There are, too, second acts because as Augustine’s Confessions indicate, you can play the first half of the game as a lecher fornicator blasphemer — as long as you fall on your knees and recant. The poet Eliot did it — turned Catholic, churchly, devout and, from Grouch Marx’s account in Groucho’s letters, rather chipper and very happily married. Make that re-married. The first one didn’t pan out. Crazy Viv. Fornicating with Bertrand Russell and wearing those goofy Flapper gear — at least that’s the impression we have. Half crazy, then all crazy, then institutionalized. Poor cuckolded bastard Eliot — motives late revealed (and all that). But he found it, at last, down on his knees — his conversion. His redemption.
Redeem. DEMAN in the Old England — the judge. We want to be judged anew, what with our spiritual rebranding. Cleaned-up resume. And isn’t that what education’s about –redeeming our ignorance. Isn’t that the purpose of experience — the redemption of our missteps. All that apple-biting in the garden. How many bites did Adam take? And when God kicked A & A out of the garden, wasn’t it all about the second chance. East of Eden. (Go East, young man and woman.)’
Even the snake’s punishment — going forever legless and having to slither around on the ground — was a kind of redemption, if you spin the story a certain way, hold it at a particularly glass-half-full pt of view.

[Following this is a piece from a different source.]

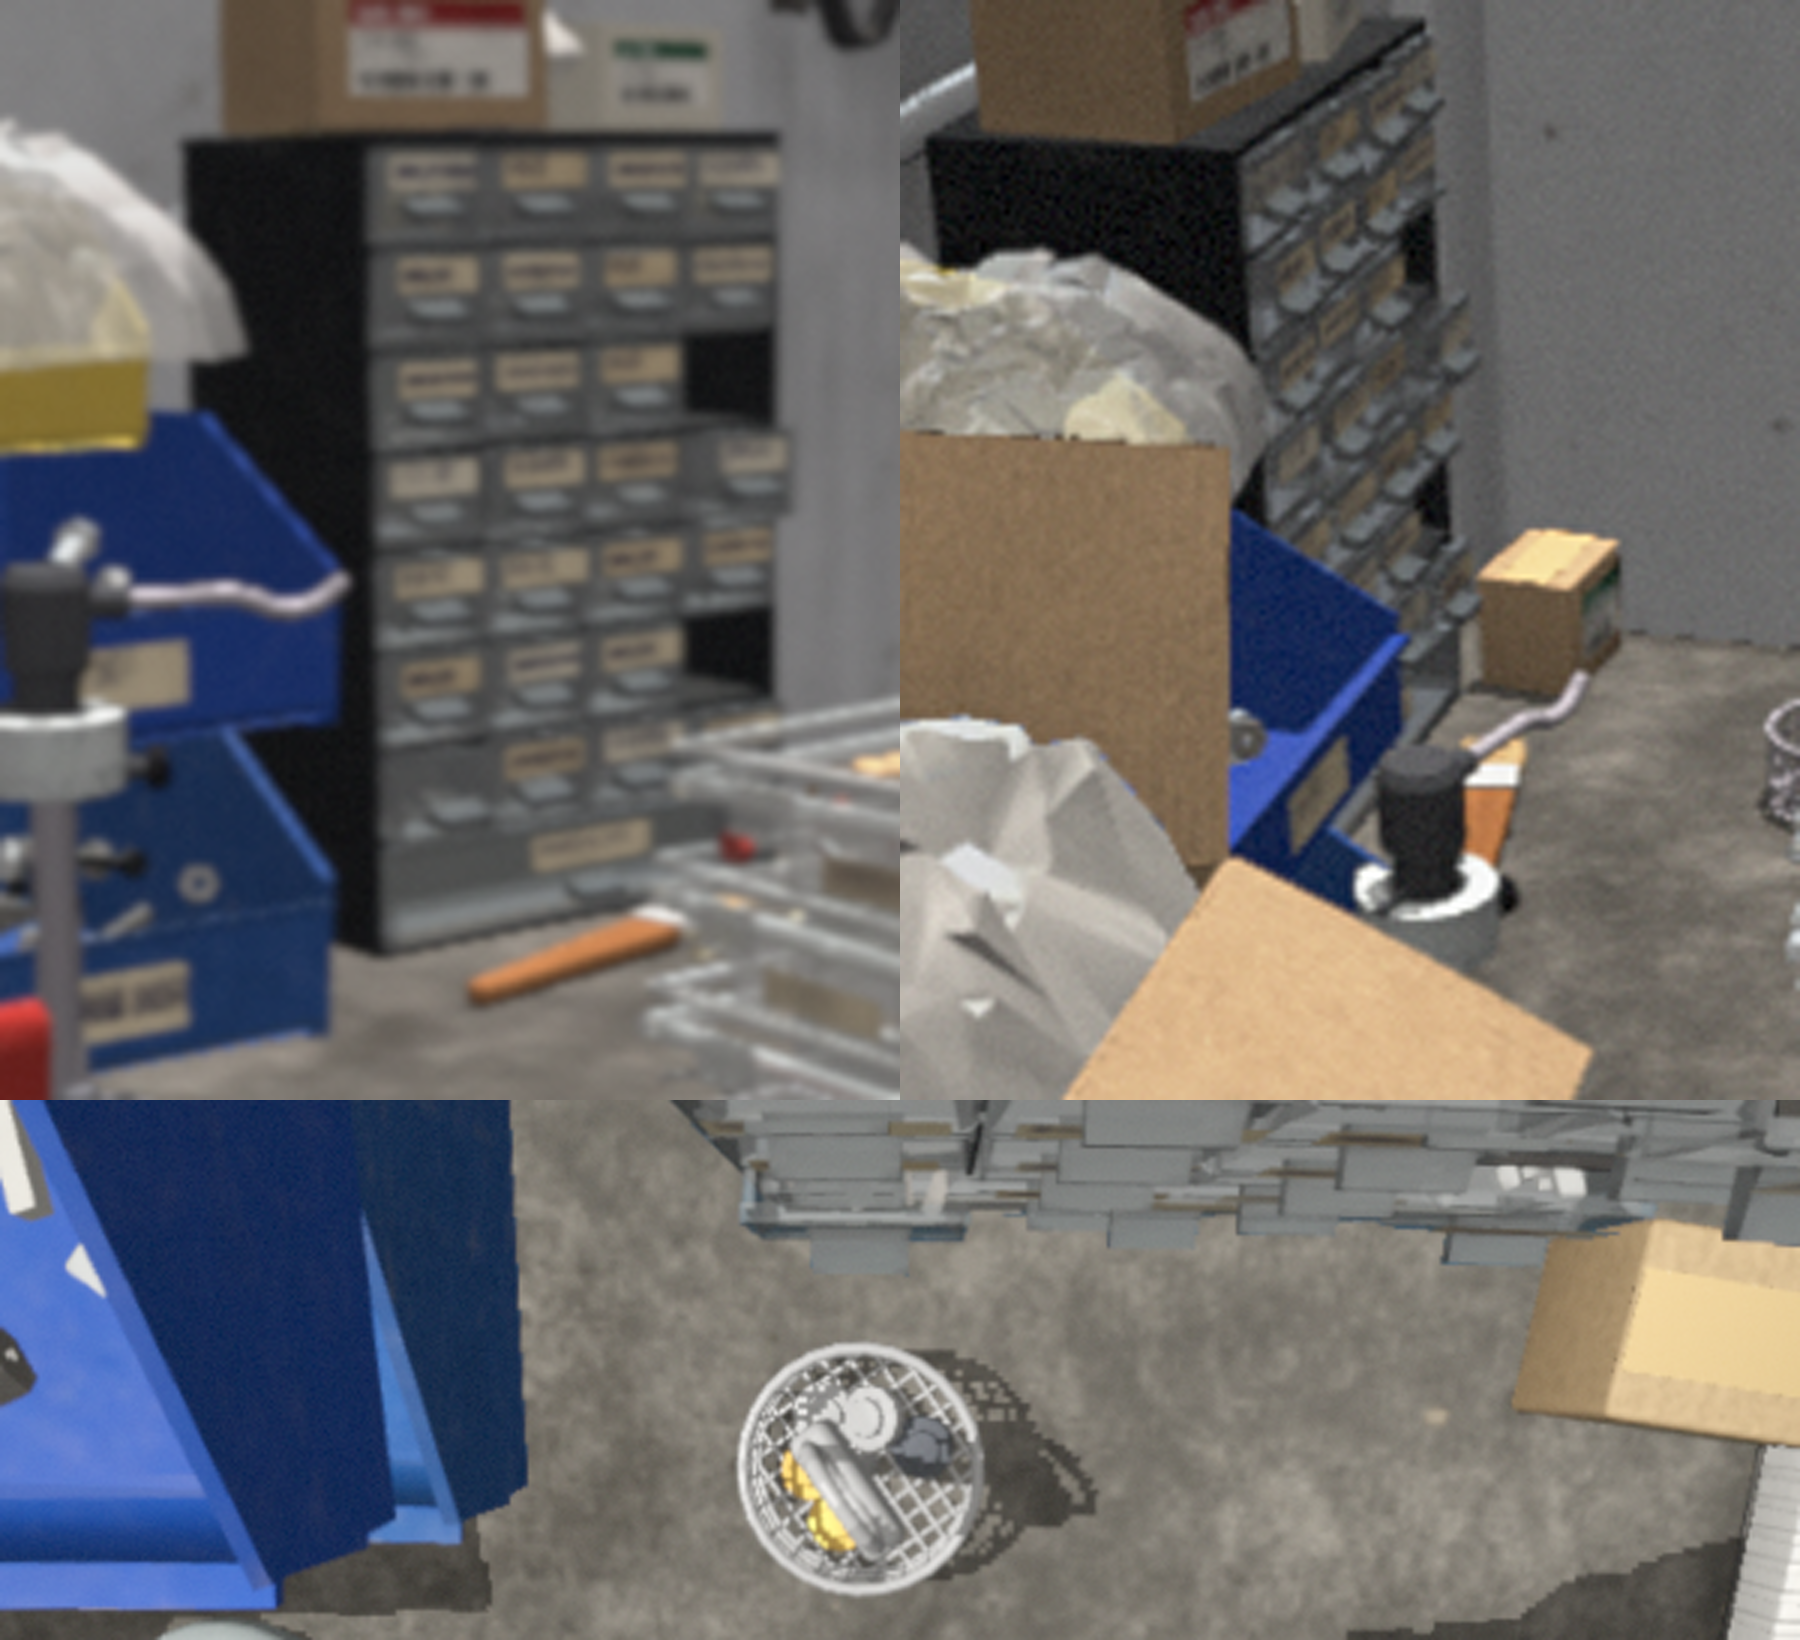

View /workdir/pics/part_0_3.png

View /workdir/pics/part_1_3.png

Life is nothing but a long series of mulligans, isn’t it? Do-0vers. And what’s wrong with that? All those cliches about life as journey. It’s a journey, and with or without GPS we are bound to get lost. We are all losers in the end — I mean, in the Big Sense. Shuffling off the coil. But there it is — that message of redemption. Nor is it restricted to St Paul’s Unique Selling Proposition: Just accept Jesus and we’ll send you the gift of eternal life.Get to see God.
The whole Christian message (do I oversimplify? Very well, I oversimplify! I am large. I contain oversimplifications) is about second chances. Just believe, accept, change your ways because this earthly existence is not the final inning. The Super Bowl is what comes after. The Afterlife. The second chance.
For Tiger, just saying No Mas to Jamie and Rachel and the porn star twins is the ticket. And it’s just a warmup for the Big Redemption that follows the l8th hole.